Contrariamente a quanto si potrebbe pensare, gli stipendi dei preti non sono pagati né dal Vaticano né direttamente dallo Stato italiano. Sono coperti fondamentalmente da tre istituti: le donazioni, che coprono il 10% delle necessità economiche dei preti; da redditi diversi da quelli religiosi per altro titolo (ad esempio gli insegnanti di religione nelle scuole) e l’8 per mille dei contribuenti. I compensi vengono erogati dall’Istituto Centrale per il Sostentamento del Clero (ICSC), un organo interno della Conferenza Episcopale Italiana (CEI).
Ogni Diocesi fa riferimento a un istituto locale speciale per il sostentamento del clero, il quale si rivolge all’ICSC per ottenere l’erogazione del compenso. I sacerdoti sono tenuti a comunicare all’istituto di riferimento le loro entrate, le attività e l’anzianità di servizio, fattori che influenzano la composizione del loro reddito.

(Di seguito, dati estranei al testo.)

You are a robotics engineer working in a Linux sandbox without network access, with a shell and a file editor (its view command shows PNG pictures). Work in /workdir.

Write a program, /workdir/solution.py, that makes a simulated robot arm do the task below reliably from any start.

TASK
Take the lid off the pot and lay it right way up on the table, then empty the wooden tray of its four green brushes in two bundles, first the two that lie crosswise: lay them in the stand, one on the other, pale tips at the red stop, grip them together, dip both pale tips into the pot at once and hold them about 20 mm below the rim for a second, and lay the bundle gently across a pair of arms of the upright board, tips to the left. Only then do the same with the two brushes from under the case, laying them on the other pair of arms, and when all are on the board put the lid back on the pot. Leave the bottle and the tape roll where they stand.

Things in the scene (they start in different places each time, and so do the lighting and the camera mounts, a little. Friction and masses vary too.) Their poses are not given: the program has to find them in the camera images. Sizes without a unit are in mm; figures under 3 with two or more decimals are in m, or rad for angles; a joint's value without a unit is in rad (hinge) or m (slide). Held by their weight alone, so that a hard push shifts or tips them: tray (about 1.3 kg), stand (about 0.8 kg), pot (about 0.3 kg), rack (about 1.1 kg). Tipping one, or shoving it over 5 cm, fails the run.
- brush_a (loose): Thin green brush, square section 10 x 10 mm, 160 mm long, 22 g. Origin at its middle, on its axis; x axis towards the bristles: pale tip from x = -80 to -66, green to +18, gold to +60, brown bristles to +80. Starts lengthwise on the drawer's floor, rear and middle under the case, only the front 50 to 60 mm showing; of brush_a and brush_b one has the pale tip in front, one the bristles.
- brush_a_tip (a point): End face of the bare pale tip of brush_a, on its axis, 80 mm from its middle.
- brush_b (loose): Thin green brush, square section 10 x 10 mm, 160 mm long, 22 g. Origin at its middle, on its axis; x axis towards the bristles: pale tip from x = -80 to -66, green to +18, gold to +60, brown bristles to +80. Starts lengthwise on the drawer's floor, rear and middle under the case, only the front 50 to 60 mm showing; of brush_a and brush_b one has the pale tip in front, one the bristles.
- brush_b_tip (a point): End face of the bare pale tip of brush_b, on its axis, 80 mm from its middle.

La situazione di suore e frati è differente. Avendo fatto voto di povertà e obbedienza non hanno uno stipendio fisso. Per loro non è previsto un vero e proprio guadagno a meno che non svolgano precisi compiti e lavori all’interno della comunità ecclesiastica. Ci sono, ad esempio, suore che percepiscono un guadagno fisso mensile perché impegnate come insegnati, educatrici, infermiere o altro. In questo caso l’entità dello stipendio è stabilita da contratto nazionale a seconda della categoria lavorativa afferente.
Il soggiorno rappresenta il cuore di ogni abitazione moderna, lo spazio principale in cui l’estetica…
Con l'arrivo dell'estate e il passaggio a un guardaroba dalle linee più fluide, gli accessori…
Spesso si pensa che in un bagno piccolo la priorità sia ottimizzare lo spazio. Senza…
L'integrazione della tecnologia nei processi produttivi ha modificato l'organizzazione delle imprese, spostando archivi e comunicazioni…
C’è chi ha già deciso dove andare in vacanza e chi, invece, sta ancora valutando.…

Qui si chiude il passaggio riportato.